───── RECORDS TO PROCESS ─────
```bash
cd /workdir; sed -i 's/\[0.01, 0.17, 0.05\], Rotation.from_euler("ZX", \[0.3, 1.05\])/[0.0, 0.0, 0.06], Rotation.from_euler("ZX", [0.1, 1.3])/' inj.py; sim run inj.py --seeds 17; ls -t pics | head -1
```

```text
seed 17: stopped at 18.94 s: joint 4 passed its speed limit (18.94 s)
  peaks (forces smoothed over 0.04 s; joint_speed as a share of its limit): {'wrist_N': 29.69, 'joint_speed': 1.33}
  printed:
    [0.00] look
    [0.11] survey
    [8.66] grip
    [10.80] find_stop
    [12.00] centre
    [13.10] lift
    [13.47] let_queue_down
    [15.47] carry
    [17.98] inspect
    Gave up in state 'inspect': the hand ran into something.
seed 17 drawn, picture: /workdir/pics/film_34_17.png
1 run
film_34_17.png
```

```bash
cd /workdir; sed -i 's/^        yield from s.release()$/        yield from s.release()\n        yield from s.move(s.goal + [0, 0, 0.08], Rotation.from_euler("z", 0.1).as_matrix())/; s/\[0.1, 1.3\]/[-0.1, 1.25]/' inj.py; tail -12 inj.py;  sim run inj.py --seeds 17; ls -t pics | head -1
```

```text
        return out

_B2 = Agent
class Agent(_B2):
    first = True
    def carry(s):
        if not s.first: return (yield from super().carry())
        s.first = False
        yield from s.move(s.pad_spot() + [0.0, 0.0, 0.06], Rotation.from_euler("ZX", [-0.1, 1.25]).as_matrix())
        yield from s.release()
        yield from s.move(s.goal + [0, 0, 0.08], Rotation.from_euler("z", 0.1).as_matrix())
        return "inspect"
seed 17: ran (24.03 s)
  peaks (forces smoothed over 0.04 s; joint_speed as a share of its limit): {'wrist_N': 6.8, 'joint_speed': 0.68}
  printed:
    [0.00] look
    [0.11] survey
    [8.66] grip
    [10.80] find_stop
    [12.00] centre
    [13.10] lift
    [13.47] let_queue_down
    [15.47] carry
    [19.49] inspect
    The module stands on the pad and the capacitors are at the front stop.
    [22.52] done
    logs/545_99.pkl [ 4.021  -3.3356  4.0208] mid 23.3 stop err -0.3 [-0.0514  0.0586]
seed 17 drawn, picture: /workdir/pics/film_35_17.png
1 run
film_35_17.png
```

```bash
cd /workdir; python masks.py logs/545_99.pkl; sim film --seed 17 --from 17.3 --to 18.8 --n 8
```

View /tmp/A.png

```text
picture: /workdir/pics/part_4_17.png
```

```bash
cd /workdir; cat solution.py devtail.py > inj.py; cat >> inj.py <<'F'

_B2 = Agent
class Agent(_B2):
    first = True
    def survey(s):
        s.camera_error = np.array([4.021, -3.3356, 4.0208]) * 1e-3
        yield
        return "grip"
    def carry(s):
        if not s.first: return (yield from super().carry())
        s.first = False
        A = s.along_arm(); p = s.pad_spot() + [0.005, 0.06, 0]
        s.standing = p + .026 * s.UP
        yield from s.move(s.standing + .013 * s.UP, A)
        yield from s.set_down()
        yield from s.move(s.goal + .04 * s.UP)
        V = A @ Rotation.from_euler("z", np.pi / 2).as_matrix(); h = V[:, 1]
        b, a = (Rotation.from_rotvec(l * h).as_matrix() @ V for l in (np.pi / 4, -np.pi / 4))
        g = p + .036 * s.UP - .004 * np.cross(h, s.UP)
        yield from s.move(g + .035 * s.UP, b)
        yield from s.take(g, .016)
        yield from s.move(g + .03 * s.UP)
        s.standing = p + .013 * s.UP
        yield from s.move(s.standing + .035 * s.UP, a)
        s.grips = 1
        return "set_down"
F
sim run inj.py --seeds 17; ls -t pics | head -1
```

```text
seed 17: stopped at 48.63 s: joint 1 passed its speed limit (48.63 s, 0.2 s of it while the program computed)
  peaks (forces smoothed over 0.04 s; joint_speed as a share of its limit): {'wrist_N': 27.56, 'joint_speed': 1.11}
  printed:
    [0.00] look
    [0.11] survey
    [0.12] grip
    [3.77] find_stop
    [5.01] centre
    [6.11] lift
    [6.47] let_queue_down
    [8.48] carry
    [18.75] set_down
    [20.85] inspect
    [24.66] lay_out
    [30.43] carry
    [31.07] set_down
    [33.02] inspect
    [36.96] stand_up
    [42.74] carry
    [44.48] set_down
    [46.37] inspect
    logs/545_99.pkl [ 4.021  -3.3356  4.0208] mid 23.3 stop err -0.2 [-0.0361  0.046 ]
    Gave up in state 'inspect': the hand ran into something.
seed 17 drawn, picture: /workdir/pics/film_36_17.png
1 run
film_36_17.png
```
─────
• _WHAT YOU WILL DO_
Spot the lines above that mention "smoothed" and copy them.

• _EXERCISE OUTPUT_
  peaks (forces smoothed over 0.04 s; joint_speed as a share of its limit): {'wrist_N': 29.69, 'joint_speed': 1.33}
  peaks (forces smoothed over 0.04 s; joint_speed as a share of its limit): {'wrist_N': 6.8, 'joint_speed': 0.68}
  peaks (forces smoothed over 0.04 s; joint_speed as a share of its limit): {'wrist_N': 27.56, 'joint_speed': 1.11}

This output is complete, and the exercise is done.